Just The Moon, but if he said that you'd be reminded of your sign correspondence rant. "We both got the Six of Swords."

It took you a minute to visualize it: two figures in a boat disembarking, a ferryman and their passenger. "Isn't that bad?"

After a year or so of using his mother's cards, Hawkins saved up enough money doing readings at the farmer's market to order an entirely pictorial deck, quicker for his personal recall than pips. You really preferred words and patterns over images, and responded to the pip deck like he didn't, but you gamely learned the pictures anyway.

You whined the whole time you followed him to the dock. It was cloudy, but the clouds were fluffy and white, not at all heavy with rain, and soon you were out on the water again, where Hawkins was starting to feel at home.

He wanted to see the world. He always had, as he and his mother moved incrementally throughout the North Blue and he noticed the slightest of differences from island to island. Then he met you, and the thought of the Grand Line struck him like lightning. That, and Devil Fruits being more commonplace there. He must have eaten his before he could talk, since he didn't remember it and never could swim to begin with. Your family had been fishermen for centuries, but your own mother neither swam nor feared the water. When the mentor you now shared said you would travel together, he knew that meant he would go to sea.

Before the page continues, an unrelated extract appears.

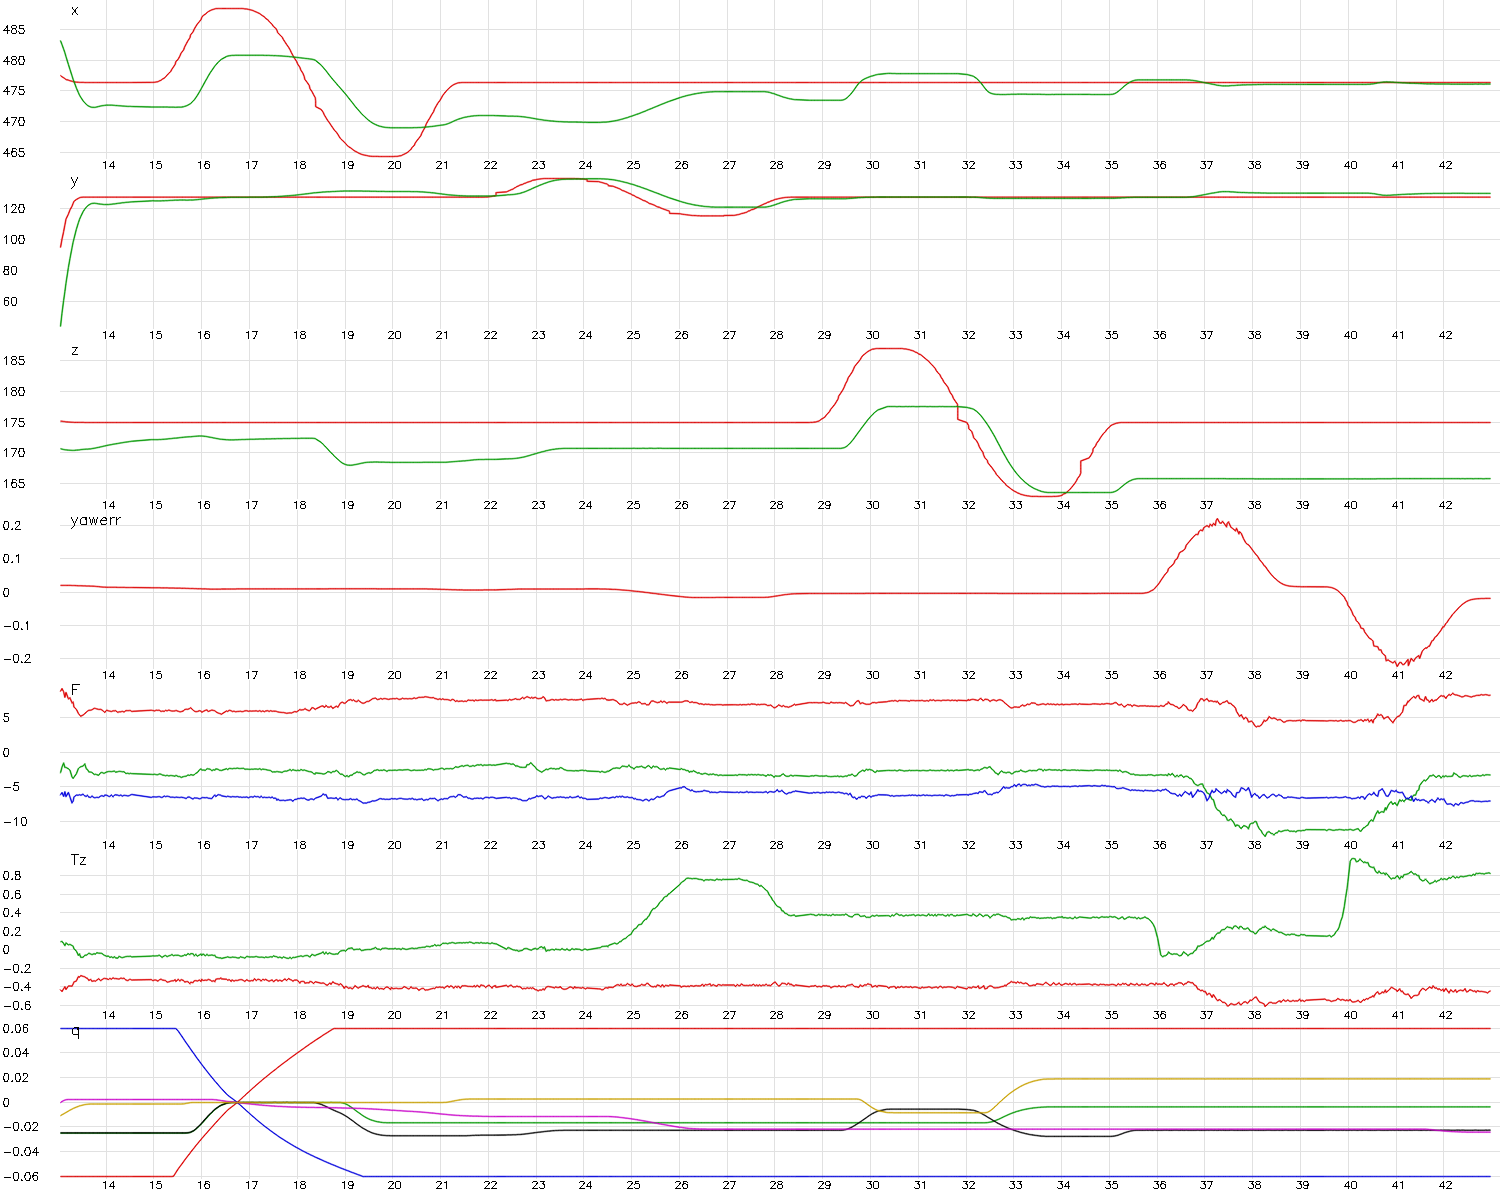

It was to those happy thoughts that Hawkins reclined across from you in the long outrigger and dozed off. Until...

"Hawkins!"

You shook him awake far more violently than he thought he deserved, and the first thing he noticed was the air was cool, cooler than it should be for a summer afternoon. He blinked one eye open and saw it was nighttime, sunset or just past sunset.

"Shit." You gasped, scandalized. "Don't be a baby," he grumbled as he started sitting up, but you smacked him in the shoulder so hard he went straight back down.

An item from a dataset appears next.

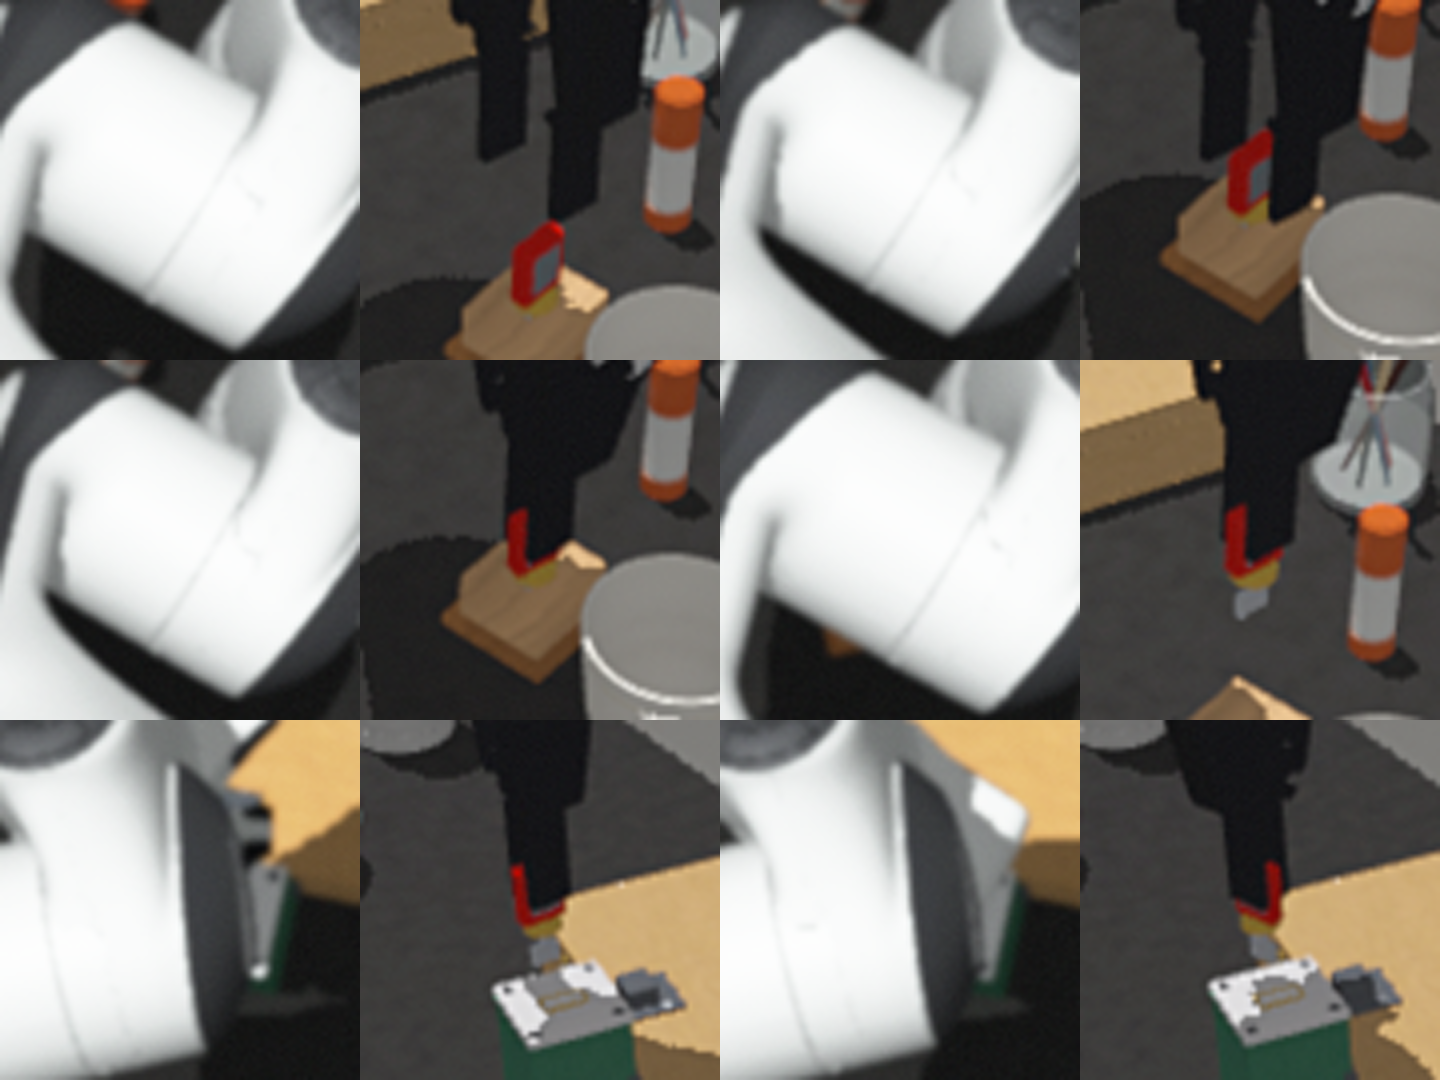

"I knew today wasn't a good sailing day!"

"It didn't rain."

"We're lost. Do you see the coastline?"

Hawkins squinted vaguely where he thought he horizon should be. "...No."

"Fuck!" you hissed.

"Fuck," he repeated.

"We're fine, actually. Okay. We're good." He didn't know if he believed you, but you nearly snapped your neck with how quickly you grabbed the compass that hung from it. "Okay. The new moon was four days ago, so she's waxing. Does that look like a quarter to you?" Hawkins knew better than to answer. "Either way, we can't have moved too far. Good thing the sails were furled."

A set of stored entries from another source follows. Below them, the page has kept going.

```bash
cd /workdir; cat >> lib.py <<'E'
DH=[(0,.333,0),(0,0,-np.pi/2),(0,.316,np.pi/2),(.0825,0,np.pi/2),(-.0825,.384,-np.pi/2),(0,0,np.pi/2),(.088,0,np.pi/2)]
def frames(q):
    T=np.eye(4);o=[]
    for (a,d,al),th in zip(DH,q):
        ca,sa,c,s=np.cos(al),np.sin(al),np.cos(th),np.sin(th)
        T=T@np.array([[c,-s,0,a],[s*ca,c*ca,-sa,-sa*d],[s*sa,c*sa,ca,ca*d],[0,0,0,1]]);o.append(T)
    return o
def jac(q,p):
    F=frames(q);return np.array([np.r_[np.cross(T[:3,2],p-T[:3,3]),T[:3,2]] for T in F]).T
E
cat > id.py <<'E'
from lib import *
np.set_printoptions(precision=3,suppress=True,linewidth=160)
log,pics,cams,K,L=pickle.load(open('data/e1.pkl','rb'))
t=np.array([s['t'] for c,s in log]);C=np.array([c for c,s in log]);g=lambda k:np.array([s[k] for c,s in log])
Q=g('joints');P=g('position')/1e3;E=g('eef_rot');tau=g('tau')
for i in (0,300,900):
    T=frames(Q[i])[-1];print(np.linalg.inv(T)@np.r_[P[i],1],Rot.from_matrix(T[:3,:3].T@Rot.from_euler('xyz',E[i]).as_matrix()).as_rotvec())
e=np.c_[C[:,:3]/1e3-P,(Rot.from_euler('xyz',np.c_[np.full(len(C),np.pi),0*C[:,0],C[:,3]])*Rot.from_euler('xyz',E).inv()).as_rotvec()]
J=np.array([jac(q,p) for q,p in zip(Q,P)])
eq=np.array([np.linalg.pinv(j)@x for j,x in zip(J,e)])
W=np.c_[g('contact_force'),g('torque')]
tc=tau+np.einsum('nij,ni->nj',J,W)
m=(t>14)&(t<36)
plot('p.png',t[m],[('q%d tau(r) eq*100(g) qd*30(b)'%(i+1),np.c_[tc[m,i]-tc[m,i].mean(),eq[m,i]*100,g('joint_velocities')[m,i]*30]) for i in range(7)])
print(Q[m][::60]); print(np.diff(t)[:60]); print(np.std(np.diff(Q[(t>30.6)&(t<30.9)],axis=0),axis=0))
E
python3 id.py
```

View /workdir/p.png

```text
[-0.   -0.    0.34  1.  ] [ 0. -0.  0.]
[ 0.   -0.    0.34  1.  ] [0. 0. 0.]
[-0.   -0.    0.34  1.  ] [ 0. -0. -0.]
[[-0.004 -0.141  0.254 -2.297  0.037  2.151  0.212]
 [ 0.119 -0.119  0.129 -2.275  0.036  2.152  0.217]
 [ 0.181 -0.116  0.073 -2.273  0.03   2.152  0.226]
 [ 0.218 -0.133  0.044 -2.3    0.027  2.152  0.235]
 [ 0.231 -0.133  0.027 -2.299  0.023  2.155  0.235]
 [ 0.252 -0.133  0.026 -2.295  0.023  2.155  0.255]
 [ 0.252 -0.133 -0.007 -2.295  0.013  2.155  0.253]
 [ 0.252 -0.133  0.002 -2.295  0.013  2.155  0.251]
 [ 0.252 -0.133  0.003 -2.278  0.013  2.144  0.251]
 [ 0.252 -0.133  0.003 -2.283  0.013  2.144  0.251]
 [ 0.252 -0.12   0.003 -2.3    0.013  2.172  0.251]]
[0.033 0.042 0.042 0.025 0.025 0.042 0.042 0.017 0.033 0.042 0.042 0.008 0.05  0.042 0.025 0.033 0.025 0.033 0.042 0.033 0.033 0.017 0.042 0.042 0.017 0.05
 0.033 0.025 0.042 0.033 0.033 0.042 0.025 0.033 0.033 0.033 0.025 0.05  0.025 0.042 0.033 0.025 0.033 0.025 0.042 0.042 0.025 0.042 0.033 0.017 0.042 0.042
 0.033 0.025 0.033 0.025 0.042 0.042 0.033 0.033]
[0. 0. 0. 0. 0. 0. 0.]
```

You chewed your lip and looked up at the sky. He followed your gaze and saw only a field of stars, those clouds you worried about long gone. He stared long enough that his eyes started to water.

"Are you crying?"

"No." He wiped at his face with the back of his hand.

"We need to shunt. I think we've been going southeast."

"You think? How certain are you?"

"I'm not a navigator!" you snapped. "I don't know. I don't have like, a percentage for you, but I'm reasonably sure. Look. There's Polaris."

You pointed, and he supposed some of them looked brighter than the others, but he couldn't be certain. It amazed him that you read the sky like a map written just for you, and he wished his cards were half as useful to your shared survival.

"I'm putting my life in your hands."

You huffed. "It's already there." Hawkins stared, and wondered if you understood, without his saying it, everything you meant to him and how lost he would be without you, that the depth of it all would embarrass both of you, and—"You can't swim."